Europe has taken renewable energy generation further and faster than any other region of the world in terms of system penetration, and now appears to be heading into a maelstrom. Where Europe falls, others will follow. Perversely, the impacts of the successful build out of low carbon generation could put at risk the consensus behind climate change mitigation policies. US utilities should take note: never before has the need for international comparison been so pressing. Ross McCracken discusses this issue in a story that appears in this month’s edition of Platts Energy Economist

There has been talk in the United States of the utility “death spiral,” a process in which environmentally-targeted subsidy support enables consumers to disengage, partially if not wholly, from the electricity grid through demand-side management and distributed generation. Utilities, required to invest to incorporate renewables into a centralized system, are left in an unsustainable situation of higher embedded costs and fewer customers.

This talk may not, in fact, be overblown. Europe is way ahead on renewables and evidence suggests its utilities may be travelling further and faster down their own tunnel of doom — a more developed and advanced version of the death spiral. Although different in as many aspects as they are similar, the European experience is highly relevant to what the US has in store.

One example is negative electricity prices, resulting from a buildout of wind. Denmark, the earliest developer of mass wind generation got there first, but Ercot West in Texas wasn’t far behind.

In June, negative pricing took a new twist as it struck across EU borders. Wind and solar in Germany combined with cross-border market coupling to transfer the power surge into France, Belgium and Austria. In a significant but still pale imitation, the same month saw prices at the Mid-C hub in the US plummet toward zero, owing to a combination of strong hydro output and wind generation. The Old World can still do some things on a grander scale than the New.

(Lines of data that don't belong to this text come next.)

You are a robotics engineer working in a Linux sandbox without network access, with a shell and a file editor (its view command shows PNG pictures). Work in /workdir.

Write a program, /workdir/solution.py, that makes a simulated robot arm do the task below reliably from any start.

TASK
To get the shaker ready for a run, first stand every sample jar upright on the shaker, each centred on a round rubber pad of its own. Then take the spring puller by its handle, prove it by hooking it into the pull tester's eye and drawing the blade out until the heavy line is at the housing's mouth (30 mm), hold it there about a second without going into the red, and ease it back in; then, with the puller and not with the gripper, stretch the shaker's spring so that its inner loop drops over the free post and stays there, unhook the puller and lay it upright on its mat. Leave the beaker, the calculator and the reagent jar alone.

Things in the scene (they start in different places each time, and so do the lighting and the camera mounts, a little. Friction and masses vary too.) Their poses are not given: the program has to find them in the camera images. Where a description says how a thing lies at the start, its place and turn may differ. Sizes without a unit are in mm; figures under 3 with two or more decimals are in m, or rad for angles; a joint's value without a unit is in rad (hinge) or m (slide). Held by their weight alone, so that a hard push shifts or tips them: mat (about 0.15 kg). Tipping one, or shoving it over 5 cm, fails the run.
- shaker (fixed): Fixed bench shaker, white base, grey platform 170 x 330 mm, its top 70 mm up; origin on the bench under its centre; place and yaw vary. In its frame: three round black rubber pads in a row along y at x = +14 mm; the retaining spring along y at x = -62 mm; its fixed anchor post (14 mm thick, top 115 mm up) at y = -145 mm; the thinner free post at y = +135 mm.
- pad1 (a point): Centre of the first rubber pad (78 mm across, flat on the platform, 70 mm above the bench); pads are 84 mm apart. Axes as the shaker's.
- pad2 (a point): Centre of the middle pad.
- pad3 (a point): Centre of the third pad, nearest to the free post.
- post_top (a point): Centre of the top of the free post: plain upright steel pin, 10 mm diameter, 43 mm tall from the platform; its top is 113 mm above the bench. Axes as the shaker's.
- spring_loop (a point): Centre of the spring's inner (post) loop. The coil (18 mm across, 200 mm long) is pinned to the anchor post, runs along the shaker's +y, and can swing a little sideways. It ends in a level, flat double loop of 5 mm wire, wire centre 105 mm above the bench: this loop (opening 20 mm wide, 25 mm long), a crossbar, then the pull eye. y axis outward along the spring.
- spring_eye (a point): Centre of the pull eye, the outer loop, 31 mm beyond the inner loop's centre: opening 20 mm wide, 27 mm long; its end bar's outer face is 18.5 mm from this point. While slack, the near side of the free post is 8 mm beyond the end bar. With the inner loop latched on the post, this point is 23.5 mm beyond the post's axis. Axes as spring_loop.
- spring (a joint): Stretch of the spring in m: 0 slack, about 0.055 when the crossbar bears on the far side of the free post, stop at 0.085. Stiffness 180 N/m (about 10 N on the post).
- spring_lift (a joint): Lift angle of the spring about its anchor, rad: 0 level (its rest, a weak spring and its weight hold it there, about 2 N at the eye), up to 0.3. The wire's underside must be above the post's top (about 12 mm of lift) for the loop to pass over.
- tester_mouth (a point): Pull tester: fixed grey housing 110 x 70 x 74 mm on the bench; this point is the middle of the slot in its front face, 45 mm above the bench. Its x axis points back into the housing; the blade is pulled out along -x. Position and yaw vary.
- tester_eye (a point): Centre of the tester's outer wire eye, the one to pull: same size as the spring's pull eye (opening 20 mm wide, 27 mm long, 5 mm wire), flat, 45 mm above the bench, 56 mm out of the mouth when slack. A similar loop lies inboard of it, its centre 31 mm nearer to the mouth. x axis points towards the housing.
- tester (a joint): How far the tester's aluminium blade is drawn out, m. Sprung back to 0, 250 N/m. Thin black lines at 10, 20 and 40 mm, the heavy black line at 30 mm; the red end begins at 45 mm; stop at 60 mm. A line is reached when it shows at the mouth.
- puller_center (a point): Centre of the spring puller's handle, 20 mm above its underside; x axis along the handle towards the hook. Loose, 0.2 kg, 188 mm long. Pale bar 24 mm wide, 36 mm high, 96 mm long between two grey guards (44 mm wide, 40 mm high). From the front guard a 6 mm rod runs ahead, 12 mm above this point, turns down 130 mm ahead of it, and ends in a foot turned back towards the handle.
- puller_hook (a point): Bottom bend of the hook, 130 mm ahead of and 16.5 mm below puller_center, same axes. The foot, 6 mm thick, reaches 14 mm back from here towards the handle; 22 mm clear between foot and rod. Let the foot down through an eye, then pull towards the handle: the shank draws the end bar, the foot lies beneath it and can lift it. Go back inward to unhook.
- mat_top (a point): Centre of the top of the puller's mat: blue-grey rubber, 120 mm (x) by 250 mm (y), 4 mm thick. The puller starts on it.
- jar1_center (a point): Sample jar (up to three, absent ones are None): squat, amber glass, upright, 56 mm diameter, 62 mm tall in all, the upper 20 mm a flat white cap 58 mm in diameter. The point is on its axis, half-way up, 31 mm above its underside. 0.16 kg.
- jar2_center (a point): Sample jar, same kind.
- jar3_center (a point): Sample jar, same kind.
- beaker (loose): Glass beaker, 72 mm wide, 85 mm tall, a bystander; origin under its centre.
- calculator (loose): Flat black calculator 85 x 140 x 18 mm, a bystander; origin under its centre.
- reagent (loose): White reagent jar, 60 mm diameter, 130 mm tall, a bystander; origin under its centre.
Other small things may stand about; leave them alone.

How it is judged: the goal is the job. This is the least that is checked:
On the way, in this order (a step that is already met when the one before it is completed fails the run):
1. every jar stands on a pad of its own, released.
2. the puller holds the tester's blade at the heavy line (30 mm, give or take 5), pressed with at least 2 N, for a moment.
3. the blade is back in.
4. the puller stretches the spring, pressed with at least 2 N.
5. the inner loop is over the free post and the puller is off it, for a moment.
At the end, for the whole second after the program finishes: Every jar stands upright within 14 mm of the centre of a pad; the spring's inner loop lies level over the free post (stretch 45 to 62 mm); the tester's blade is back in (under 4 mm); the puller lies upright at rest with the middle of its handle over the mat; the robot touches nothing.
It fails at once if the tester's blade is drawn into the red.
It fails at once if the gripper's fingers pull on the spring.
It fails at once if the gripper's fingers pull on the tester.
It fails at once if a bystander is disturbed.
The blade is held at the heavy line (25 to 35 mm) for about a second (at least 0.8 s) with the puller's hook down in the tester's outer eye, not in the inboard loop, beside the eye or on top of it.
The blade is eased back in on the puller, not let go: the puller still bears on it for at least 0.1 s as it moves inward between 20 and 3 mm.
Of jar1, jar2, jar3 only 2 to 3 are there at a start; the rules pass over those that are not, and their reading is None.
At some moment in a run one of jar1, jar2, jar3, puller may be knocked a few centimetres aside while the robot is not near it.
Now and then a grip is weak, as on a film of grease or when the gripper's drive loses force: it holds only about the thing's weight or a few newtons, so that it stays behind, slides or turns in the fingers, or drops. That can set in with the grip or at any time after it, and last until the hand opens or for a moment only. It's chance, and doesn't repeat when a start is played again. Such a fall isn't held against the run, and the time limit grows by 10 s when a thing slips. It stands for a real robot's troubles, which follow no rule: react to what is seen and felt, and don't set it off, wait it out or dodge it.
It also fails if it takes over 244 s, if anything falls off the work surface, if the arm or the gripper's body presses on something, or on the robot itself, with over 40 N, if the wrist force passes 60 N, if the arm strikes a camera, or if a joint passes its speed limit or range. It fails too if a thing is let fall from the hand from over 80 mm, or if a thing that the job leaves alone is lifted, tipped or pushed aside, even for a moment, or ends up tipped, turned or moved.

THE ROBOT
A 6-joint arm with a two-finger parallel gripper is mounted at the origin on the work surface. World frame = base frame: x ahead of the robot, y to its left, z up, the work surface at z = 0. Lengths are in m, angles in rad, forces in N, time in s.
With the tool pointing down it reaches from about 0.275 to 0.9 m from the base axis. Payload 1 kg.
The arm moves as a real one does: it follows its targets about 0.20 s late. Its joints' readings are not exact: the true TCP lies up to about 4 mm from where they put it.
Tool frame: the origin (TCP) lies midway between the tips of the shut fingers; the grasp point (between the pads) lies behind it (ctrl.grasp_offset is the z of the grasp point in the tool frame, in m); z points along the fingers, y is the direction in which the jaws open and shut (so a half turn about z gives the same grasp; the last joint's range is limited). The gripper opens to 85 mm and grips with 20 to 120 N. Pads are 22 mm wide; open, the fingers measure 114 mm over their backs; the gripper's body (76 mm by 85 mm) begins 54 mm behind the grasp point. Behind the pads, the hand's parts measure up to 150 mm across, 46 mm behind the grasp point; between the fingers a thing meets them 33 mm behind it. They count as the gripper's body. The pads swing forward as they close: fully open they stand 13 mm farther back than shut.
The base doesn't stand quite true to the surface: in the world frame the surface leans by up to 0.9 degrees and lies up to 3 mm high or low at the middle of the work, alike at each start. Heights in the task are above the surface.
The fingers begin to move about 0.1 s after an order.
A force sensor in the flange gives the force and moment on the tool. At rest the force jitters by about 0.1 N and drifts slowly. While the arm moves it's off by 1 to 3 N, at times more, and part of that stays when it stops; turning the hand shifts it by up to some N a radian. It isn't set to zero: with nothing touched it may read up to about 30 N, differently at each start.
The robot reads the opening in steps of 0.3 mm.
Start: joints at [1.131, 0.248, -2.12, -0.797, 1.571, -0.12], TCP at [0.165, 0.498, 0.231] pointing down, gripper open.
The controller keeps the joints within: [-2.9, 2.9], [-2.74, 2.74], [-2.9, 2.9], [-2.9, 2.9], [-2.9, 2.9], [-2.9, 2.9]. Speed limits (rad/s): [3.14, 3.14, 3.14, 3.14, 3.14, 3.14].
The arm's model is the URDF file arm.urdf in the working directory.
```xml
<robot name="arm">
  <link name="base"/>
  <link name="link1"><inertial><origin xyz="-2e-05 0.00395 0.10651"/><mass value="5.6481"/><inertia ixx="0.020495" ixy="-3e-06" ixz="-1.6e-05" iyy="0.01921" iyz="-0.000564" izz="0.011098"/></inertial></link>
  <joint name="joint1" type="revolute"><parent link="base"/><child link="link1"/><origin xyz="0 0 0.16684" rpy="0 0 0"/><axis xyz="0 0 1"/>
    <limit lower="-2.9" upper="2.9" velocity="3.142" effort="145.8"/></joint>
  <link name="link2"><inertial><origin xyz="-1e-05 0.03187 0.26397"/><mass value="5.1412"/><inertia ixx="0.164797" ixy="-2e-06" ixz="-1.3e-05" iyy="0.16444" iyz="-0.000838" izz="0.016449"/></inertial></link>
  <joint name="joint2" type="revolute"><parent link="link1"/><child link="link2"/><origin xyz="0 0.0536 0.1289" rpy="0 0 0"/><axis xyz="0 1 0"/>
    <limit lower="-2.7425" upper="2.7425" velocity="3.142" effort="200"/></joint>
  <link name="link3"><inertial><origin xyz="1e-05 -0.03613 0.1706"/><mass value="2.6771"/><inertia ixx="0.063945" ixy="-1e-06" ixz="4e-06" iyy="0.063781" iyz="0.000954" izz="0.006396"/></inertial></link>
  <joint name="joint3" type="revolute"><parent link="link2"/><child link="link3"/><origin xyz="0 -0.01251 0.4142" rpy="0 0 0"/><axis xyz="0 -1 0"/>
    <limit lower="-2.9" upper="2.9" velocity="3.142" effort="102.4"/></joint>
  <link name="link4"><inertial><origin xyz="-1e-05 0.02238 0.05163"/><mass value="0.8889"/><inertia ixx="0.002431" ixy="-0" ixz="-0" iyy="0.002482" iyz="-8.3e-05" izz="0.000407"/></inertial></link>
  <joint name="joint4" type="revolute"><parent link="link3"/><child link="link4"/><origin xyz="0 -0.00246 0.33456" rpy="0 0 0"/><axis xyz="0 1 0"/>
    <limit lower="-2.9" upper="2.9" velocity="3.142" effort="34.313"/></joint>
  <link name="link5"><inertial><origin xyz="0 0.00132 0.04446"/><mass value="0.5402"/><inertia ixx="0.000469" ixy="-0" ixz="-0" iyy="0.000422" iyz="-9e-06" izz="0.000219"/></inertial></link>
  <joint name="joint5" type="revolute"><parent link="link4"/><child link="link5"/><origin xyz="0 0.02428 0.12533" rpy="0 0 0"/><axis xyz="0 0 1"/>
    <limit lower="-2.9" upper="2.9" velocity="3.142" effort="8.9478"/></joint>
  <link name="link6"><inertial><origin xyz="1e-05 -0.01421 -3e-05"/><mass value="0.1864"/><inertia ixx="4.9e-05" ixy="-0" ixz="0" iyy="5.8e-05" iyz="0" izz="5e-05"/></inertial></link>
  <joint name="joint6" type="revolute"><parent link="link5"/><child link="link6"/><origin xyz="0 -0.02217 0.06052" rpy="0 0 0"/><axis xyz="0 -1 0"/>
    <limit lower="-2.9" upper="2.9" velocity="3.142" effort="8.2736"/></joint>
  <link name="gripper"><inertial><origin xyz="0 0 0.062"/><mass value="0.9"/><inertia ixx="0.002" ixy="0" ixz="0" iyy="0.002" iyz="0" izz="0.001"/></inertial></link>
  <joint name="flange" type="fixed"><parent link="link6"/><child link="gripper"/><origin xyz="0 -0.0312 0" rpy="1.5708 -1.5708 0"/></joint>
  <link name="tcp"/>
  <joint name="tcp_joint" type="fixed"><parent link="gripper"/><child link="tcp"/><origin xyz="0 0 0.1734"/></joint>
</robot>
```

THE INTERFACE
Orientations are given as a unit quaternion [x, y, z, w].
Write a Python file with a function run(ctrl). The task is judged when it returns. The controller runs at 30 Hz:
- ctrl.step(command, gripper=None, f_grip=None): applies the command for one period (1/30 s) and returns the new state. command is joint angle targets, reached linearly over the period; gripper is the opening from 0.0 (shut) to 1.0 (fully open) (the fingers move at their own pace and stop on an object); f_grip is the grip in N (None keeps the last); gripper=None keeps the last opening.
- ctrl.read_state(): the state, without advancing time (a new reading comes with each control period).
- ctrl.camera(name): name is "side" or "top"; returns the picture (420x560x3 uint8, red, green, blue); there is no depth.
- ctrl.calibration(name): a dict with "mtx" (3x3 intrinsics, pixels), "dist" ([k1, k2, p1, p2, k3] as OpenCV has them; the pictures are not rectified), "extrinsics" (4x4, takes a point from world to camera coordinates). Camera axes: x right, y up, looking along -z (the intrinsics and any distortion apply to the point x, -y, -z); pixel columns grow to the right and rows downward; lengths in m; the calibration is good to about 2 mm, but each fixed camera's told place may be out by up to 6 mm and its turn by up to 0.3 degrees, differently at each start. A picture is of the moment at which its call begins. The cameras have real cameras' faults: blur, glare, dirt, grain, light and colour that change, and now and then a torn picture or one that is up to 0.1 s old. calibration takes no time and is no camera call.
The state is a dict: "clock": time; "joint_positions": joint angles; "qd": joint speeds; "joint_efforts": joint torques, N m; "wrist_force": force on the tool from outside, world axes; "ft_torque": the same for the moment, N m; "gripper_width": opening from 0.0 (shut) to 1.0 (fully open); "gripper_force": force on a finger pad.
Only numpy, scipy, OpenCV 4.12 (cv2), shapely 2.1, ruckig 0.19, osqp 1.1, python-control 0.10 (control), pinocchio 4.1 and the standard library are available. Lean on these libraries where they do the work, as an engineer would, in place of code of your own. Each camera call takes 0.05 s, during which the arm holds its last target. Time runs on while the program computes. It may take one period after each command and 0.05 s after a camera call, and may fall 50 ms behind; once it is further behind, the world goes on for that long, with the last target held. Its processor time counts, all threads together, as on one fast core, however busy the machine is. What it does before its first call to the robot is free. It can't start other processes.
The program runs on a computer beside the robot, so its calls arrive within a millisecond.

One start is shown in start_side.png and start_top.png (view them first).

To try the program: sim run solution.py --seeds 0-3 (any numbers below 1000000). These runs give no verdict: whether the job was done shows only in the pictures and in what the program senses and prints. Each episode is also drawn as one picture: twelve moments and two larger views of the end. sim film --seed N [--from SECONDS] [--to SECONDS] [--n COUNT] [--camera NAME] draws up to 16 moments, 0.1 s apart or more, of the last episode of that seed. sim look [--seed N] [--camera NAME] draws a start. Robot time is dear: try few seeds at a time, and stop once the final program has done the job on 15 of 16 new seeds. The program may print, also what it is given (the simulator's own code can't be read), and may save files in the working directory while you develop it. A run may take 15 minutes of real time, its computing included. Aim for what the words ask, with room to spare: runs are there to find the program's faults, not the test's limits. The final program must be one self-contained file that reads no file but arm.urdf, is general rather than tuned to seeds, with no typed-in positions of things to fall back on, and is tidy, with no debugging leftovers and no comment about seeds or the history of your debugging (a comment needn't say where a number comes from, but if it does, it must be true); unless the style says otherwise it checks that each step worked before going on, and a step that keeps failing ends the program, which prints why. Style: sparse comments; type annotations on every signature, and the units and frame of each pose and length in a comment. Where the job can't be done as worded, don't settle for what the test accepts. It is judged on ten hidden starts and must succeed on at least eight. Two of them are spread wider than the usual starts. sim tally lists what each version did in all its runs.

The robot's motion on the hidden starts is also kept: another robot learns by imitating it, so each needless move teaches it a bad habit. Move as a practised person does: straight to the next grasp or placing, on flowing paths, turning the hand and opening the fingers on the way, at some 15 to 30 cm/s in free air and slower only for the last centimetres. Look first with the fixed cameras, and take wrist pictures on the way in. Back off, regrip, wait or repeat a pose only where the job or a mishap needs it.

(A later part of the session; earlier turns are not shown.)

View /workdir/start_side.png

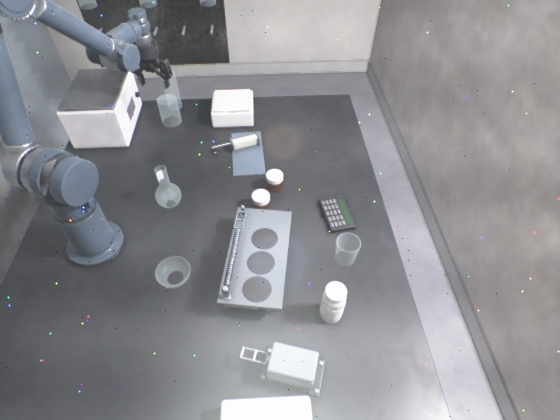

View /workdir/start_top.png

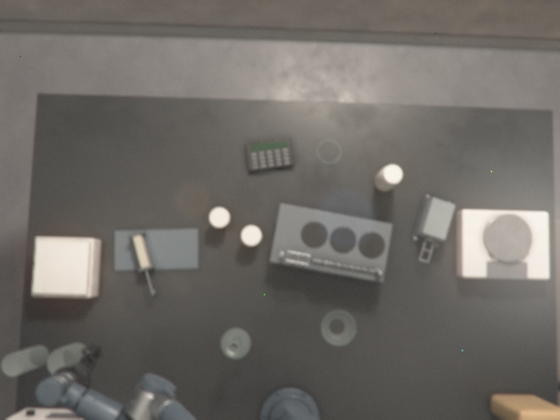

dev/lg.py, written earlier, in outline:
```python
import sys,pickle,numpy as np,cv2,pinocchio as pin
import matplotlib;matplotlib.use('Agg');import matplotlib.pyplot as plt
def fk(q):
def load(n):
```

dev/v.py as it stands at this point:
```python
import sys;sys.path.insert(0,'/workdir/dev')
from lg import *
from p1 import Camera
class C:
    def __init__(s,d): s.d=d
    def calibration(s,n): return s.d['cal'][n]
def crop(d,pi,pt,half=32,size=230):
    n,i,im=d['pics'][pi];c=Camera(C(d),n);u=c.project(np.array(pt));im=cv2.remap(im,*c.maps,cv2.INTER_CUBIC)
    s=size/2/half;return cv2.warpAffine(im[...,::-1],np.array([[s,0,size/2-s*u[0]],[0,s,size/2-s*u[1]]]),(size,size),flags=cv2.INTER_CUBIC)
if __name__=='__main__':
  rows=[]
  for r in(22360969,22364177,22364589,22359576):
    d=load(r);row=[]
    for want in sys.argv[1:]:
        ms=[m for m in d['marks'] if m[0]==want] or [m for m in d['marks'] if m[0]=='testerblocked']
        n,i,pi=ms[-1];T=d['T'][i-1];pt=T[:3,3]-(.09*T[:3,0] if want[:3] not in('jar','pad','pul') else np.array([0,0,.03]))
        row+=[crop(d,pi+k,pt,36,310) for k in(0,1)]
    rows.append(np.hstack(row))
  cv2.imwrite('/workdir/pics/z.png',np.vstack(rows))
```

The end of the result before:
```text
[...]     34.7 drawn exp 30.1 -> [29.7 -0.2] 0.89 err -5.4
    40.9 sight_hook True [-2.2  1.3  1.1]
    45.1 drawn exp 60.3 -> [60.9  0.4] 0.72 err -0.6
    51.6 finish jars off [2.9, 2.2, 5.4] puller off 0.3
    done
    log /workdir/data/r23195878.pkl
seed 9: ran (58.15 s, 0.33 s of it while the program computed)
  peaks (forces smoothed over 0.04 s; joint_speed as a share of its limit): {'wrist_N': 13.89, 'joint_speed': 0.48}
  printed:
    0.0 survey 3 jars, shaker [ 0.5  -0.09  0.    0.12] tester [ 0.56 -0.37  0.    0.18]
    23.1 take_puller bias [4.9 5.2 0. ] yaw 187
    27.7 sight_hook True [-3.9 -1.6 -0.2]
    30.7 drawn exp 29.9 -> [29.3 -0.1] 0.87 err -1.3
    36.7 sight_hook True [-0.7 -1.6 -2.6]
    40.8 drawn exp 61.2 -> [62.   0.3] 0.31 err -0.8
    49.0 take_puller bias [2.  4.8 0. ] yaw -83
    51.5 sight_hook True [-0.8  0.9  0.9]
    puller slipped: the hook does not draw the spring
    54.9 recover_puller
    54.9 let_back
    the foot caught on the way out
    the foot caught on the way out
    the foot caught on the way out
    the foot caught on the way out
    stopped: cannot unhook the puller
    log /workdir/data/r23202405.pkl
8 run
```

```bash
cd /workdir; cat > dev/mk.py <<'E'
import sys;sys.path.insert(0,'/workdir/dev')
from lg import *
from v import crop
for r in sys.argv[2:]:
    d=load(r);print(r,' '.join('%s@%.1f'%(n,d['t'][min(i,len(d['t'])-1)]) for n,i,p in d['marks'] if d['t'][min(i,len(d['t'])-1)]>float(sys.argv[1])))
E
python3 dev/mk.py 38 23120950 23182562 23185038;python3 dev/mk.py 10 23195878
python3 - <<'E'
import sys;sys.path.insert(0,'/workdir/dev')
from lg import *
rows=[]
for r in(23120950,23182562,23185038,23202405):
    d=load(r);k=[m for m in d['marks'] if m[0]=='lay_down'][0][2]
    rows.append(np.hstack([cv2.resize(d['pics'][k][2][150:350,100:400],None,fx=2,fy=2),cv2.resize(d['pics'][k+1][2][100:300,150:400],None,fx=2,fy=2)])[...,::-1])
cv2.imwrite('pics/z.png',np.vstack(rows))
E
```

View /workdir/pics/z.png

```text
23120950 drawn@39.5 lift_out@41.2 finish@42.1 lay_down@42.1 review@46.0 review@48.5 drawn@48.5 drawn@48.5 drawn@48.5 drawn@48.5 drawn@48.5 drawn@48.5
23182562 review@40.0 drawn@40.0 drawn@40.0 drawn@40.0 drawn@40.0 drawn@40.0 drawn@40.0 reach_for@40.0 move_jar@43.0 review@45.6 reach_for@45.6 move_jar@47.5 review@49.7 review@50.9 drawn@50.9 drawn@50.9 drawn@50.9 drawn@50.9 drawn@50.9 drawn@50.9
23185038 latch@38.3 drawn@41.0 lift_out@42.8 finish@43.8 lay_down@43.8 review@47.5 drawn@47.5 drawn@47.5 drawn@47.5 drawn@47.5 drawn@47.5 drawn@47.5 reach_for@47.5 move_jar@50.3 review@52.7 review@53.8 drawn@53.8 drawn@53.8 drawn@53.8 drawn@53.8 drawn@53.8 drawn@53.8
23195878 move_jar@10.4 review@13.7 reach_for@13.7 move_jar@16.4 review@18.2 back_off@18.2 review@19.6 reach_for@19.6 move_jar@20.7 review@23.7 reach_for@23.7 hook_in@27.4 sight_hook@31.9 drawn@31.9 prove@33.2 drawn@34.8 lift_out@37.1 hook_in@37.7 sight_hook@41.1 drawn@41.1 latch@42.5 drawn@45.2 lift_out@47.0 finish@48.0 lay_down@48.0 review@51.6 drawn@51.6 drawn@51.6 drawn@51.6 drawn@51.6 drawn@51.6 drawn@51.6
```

Negative pricing is just the visible tip of the iceberg. No region in the US has the same solar PV concentration as Germany, where over 30 GW of capacity has been installed, but when they do, they too are likely to see traditional pricing relationships turned on their head. Peak demand arrives, but peak pricing is gone. Peak and baseload prices are compressed. Storage plants become uneconomic. Scarcity rents — those extreme highs in pricing on which peaking plant profits depend — decline in size and frequency, a situation known in Europe as the “missing money”.

The green dream in Europe has meant the addition of massive variable generating capacity to zero-growth markets. The upshot is that existing investment in thermal plants can no longer survive. The death spiral is a mere cold by comparison. European utilities that have invested millions if not billions of euros in conventional generating stock are having their bottom line cut from under them.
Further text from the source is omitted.